As such, one of my favorite albums is Mary Chapin Carpenter's first, Hometown Girl, which I tend to identify with since I grew up in the Metro DC area and share some of the feelings expressed in the songs. I spent a good many hours of my childhood in the Air and Space Museum. I think I also share the romantic vision of a suburban kid who grew up close to the fading cultures of the Eastern Shore and the Appalachians close at hand. My family, like many others, frequently visited the Chesapeake and over to the Delmarva, or west to the Blue Ridge, passing through farm country, stopping at farmer's markets, and the like, which may explain my interest in Folkstreams and co-founding a website bringing social networking to solve the problems of sustainable farming, FarmFoody. I am drifting off topic. Although I think she would like to compare well to folk music superstar Alison Krauss, another fiddle player who sings, I think she mines a vein closer to Gillian Welch, who sets modern themes to traditional music.

Perhaps this is why I like "visionary" artists, since they are just doing their own thing, putting whatever is on their mind into their works, without worrying about the "art scene" or what some professor told them, trying to be the next Picasso (or Beatles). I think people need to stop trying to be the next anything, since we know that a general fighting the last war is a losing proposition. After all, that is what artistic expression is, putting what's on your mind or what you are feeling into an external, material form.

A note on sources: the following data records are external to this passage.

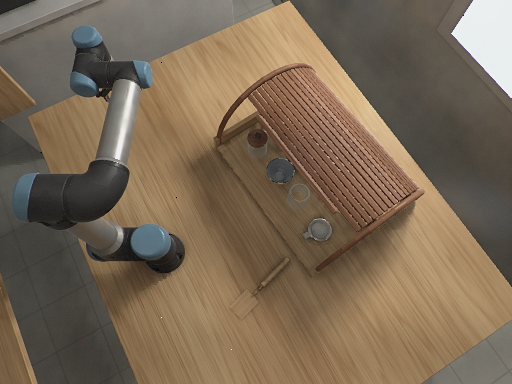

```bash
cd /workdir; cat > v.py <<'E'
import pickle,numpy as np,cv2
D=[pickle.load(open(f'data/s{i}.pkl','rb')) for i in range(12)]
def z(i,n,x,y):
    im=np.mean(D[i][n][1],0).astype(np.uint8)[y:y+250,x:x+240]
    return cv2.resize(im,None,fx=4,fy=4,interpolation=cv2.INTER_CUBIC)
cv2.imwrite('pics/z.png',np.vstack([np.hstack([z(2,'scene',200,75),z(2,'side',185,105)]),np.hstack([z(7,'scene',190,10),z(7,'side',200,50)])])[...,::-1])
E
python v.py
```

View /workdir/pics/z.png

I don't quite feel that coherency as strongly in There Grew a Tree, perhaps because many of the songs are traditional and perhaps because of that, lacks the authority of a singer songwriter's first album, but since the album is one of traditional music, that can be expected. For her, the traditional songs are part of her identity. The songs were chosen more in connection with her family and her memory than written from those with the exception of the two songs she penned. The first albums by singer songwriters are frequently powerful since they usually represent the bottled up emotion of their first decade of song writing. Perhaps There Grew a Tree is much the same, only through the medium of a selection of traditional and popular songs important to the artist.

I must apologize if this review has drifted into myriad other directions, but it can't be helped. I'm just made that way.

Among the covers, Billy Gray is an excellent well written song, which Liberty runs through with an attractive quality to her voice. I think she struggles a bit with some of the more complicated melodies, but I'll leave that to people who judge singing contests. The instrumental playing on this album is wonderful and all who participated are excellent musicians.

Happy Farmer/Redwing is a mashup of a western swing tune and a classical piece. She pulls it off pretty good and I like the idea of combining music from different eras and styles, which I attempted couple of times in my own pathetic musical ramblings, giving the mashup some resonance with my inclinations.

She includes You are My Sunshine, Walkin' the Dog, Orange Blossom Special (very nicely done), Kentucky and Runaway Train.

She includes Amazing Grace on the album. Along with Silent Night, Amazing Grace is one of my two favorite traditional songs, which stand above nearly every song I know and inhabit some transcendent space we barely comprehend.

The second song written by Liberty, There Grew a Tree, is a wonderful metaphor for the growth of family and generations. I find the two songs Liberty wrote to be the most effective of the album and I had assumed they were traditional numbers until I read the CD notes. It may be that the songs she wrote fit her style better than the others. They are both strong songs and perhaps it was singing her own songs that gave them greater strength. I wish the songs had been all her own.

The CD was released in 2001 so I have no doubt her playing, writing and singing has improved, but There Grew a Tree can still be had from amazon I recommend you seek it out. I don't think much of music reviews, so I really don't write them. Just go out and listen.